Quedan veinticinco días
Cuando llego a casa después de clase, veo a mi madre sentada a la mesa de la cocina. Nuestra cocina es angosta y diminuta, si extendiera los brazos estando dentro de ella, podría tocar sus paredes de color verde menta con las palmas de las manos. Mi madre está revisando las facturas, con el cuello estirado y tenso por la concentración, pero, cuando oye la puerta, se vuelve para mirar. Entonces la veo. La misma expresión facial con la que me ha saludado durante los últimos tres años. Es una combinación entre mueca de dolor y ceño fruncido.
Hasta hace tres años, yo pasaba la semana con mi padre y los fines de semana con mi madre. Pero entonces, cuando encerraron a mi padre, mi madre no tuvo más opción que llevarme a vivir con Steve y con ella.
Antes del crimen de mi padre, mi madre me miraba con una mezcla de amor y nostalgia, como si fuera un espejo de su vida pasada, un recuerdo agridulce. Dirigía sus ojos marrón oscuro hacía mí, inclinaba la cabeza y su pelo liso y castaño caía sobre sus delgados hombros, y me apretaba las manos con fuerza, como si al apretarme con la intensidad suficiente lograra retroceder en el tiempo.
Me sentía como un moretón permanente. No un moretón doloroso, sino un desvaído cardenal infligido por recuerdos melancólicos.
Eso no me importaba. En el fondo me encantaba ser el vehículo que la transportaba a su vida pasada, su conexión con Turquía, con mi padre y con su juventud.
Todo eso cambió hace tres años. Todo cambió. Ahora vivo con ella, Steve, Georgia y Mike. Ella nunca lo dice, pero yo soy la intrusa en su hogar feliz. Una infección. He pasado de ser un moretón a una herida abierta y purulenta. La evolución no siempre es algo positivo.
—Llegas pronto a casa —me dice por fin.
Cada día tiene menos acento turco, y más acento sureño estadounidense.
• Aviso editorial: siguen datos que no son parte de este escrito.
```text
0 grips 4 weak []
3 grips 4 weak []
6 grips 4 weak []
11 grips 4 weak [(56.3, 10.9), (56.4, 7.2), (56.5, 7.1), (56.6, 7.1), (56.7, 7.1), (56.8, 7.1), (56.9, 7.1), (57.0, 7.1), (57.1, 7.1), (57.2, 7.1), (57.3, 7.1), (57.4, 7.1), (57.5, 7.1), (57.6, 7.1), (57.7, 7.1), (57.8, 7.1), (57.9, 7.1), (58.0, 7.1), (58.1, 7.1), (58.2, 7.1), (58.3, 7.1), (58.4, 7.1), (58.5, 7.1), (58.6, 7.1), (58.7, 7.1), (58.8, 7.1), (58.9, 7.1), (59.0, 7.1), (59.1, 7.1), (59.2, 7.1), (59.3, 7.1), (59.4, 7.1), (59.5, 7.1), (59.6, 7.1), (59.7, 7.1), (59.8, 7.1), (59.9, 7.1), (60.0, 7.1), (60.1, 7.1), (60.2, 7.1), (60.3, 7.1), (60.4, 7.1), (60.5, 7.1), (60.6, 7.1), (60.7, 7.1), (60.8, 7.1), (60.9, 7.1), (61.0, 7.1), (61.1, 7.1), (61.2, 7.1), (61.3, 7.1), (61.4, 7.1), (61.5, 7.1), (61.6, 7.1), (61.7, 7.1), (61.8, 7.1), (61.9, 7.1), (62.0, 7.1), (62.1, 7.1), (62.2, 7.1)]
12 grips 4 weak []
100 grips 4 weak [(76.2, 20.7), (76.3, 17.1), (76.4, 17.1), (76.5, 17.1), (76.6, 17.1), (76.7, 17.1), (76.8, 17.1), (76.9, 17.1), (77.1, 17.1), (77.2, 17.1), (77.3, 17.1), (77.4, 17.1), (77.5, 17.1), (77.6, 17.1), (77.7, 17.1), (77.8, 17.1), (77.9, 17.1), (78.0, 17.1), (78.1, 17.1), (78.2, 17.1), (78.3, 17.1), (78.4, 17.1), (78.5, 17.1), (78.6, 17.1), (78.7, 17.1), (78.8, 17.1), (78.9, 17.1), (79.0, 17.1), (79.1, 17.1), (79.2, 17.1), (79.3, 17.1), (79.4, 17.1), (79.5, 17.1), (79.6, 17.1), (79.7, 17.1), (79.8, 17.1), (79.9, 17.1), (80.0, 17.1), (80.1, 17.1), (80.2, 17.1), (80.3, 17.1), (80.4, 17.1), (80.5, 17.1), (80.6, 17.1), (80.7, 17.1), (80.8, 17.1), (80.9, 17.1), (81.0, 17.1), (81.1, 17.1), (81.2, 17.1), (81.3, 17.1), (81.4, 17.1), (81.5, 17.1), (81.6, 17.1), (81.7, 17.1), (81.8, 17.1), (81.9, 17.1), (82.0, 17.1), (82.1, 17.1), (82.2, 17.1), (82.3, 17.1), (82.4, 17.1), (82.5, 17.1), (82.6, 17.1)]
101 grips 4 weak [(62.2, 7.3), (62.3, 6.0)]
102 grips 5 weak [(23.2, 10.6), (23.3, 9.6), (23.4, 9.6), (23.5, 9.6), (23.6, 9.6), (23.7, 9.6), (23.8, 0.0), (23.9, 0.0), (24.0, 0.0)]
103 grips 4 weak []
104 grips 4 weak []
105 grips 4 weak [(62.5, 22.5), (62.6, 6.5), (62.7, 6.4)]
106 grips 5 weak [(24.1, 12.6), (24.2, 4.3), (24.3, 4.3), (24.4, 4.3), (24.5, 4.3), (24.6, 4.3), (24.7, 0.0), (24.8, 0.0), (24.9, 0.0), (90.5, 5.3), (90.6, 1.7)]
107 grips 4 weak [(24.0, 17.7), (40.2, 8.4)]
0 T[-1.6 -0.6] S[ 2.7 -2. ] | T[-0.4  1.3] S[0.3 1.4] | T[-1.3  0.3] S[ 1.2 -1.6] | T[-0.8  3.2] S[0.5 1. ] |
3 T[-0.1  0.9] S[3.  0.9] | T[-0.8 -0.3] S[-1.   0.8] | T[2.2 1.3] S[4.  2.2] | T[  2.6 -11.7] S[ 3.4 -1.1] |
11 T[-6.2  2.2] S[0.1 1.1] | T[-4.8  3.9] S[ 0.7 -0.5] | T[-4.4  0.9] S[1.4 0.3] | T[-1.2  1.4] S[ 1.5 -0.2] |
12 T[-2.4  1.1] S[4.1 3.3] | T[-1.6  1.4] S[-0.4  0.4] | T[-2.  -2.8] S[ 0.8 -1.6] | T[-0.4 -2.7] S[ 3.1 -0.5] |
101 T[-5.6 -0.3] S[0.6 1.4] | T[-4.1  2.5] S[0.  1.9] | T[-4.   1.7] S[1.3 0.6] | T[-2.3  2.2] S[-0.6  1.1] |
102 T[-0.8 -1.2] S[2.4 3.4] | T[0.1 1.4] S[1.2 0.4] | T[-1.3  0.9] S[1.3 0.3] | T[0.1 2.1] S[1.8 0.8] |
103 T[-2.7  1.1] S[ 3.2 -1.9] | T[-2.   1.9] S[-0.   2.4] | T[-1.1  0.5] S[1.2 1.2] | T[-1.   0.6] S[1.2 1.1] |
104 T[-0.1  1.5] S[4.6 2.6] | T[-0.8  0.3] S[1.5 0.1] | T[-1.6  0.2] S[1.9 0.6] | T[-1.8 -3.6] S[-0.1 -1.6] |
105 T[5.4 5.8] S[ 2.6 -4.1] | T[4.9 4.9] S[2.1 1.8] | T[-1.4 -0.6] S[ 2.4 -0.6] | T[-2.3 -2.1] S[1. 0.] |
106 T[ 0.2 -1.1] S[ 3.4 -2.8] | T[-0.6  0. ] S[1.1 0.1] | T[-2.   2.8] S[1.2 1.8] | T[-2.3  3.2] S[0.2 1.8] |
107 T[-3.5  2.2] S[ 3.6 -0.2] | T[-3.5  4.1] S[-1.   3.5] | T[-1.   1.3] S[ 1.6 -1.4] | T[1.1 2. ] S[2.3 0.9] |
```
En realidad sureño no es el adjetivo más apropiado.
La gente de Kentucky no tiene acento sureño. Tiene acento paleto. Su acento es mucho menos encantador que el del resto de los lugares del sur de Estados Unidos. Recuerda menos a Lo que el viento se llevó y más al coronel Sanders, el del pollo frito. Me he esforzado mucho para no tener ese acento. Aunque ahora me pregunto —ya que no voy a cumplir los diecisiete—, qué sentido tiene haber conseguido hablar con normalidad.
—Hoy no tengo que ir a trabajar. —No comento que me han pedido que no vaya porque haría sentir incómodos a los clientes.
El señor Palmer no es el rey del eufemismo, precisamente. Seguro que mi madre y él se llevarían de maravilla, teniendo en cuenta que ella se refiere a lo que ocurrió con mi padre usando la expresión «desgraciado incidente». O, por lo menos, antes lo hacía. Últimamente hace como si nunca hubiera ocurrido. Como si el simple hecho de no hablar de algo lo hiciera desaparecer. Últimas noticias: no desaparece.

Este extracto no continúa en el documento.